A lower court judge had ordered Texas to remove the barriers by September 15, at its own expense. The committee’s decision on Thursday suspends that order while the appeals court considers the case. This means that Texas is not obligated to begin the barrier removal process at this time.

The 5th Circuit’s swift decision comes a day after U.S. District Judge David Ezra wrote that Republican Gov. Greg Abbott needed permission to install the barriers, as dictated by law – a win for the Biden administration .

“Governor Abbott announced that he was not ‘seeking clearance’ for Operation Lone Star, the anti-immigration program under which Texas built the floating barrier. Unfortunately for Texas, permission is exactly what federal law requires before erecting obstructions in the nation’s navigable waters,” Ezra wrote in his decision. The judge also found Texas’ self-defense argument “unconvincing” – that the barriers had been placed in the face of the invasion.

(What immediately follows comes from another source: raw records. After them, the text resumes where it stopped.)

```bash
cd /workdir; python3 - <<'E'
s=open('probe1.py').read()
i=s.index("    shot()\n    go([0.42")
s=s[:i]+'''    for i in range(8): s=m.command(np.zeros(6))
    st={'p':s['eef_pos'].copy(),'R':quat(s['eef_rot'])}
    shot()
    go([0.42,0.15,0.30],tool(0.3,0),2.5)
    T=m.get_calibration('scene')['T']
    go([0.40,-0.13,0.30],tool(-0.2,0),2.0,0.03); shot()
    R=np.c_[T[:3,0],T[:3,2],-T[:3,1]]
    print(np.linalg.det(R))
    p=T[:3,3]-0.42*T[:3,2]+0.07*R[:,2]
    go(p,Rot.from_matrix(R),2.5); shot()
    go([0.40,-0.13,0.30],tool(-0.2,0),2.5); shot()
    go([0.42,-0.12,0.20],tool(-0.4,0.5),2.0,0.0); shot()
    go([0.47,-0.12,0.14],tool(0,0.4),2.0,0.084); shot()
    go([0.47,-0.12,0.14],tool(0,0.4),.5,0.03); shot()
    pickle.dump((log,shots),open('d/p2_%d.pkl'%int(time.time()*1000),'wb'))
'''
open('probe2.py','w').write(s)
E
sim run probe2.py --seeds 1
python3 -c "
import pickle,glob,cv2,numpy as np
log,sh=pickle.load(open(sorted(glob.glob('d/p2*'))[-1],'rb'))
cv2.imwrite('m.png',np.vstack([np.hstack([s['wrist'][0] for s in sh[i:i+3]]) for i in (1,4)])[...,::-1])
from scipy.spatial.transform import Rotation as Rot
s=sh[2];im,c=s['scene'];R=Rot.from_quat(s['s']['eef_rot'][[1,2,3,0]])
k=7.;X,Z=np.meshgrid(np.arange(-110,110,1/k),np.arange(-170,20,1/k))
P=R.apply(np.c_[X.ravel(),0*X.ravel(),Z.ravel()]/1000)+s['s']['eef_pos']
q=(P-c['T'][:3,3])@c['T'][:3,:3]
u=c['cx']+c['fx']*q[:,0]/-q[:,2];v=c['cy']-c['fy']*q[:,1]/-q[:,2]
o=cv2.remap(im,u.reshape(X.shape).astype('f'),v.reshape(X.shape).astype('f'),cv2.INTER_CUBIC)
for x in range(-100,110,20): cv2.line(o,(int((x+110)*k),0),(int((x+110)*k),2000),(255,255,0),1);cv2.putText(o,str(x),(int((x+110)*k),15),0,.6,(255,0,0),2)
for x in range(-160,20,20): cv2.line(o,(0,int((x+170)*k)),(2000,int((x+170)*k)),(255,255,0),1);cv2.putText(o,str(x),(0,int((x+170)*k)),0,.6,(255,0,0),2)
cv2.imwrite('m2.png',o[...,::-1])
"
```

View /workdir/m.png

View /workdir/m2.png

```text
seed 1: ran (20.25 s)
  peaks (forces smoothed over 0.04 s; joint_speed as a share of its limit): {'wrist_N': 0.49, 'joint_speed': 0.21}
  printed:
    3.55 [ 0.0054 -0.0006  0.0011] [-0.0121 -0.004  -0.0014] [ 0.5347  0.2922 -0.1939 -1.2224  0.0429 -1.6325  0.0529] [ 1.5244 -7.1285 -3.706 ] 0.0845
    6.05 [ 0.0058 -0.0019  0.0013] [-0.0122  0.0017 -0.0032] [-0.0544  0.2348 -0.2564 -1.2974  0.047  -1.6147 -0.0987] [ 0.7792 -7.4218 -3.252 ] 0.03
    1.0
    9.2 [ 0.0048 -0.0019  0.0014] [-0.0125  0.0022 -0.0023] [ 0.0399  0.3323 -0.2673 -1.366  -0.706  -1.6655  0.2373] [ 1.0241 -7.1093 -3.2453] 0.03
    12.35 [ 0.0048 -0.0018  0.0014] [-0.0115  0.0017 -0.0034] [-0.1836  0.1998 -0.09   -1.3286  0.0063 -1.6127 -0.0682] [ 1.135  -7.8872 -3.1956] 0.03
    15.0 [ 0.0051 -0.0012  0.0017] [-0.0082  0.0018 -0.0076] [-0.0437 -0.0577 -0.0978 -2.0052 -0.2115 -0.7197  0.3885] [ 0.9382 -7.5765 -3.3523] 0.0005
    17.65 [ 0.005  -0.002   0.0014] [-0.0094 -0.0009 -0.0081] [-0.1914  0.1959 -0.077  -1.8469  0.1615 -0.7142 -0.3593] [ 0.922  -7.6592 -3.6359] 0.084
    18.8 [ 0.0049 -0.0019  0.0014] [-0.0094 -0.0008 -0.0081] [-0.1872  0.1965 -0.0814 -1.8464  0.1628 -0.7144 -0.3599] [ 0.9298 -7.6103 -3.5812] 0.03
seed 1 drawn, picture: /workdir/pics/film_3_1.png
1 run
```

The controversial border buoys were deployed in the Rio Grande as part of Operation Lone Star, Abbott’s border security initiative. In July, the Justice Department sued the state of Texas, claiming the buoys had been installed illegally and asking the judge to force the state to remove them.

In the lawsuit, filed in U.S. District Court for the Western District of Texas, the Justice Department alleged that Texas and Abbott violated the Rivers and Harbors Act by building a structure in U.S. waters without the clearance from the US Army Corps of Engineers and requested clearance. injunction to prohibit Texas from building additional barriers in the river. The Republican governor, meanwhile, argued that the buoys were meant to deter migrants from crossing the border into the state from Mexico.

Texas, meanwhile, claimed it had the constitutional authority to deploy the floating barriers. Ezra has sometimes called for state attorneys to focus on buoys and not look at other issues like fentanyl and illegal immigration in general on the US southern border.

This story has been updated with additional details.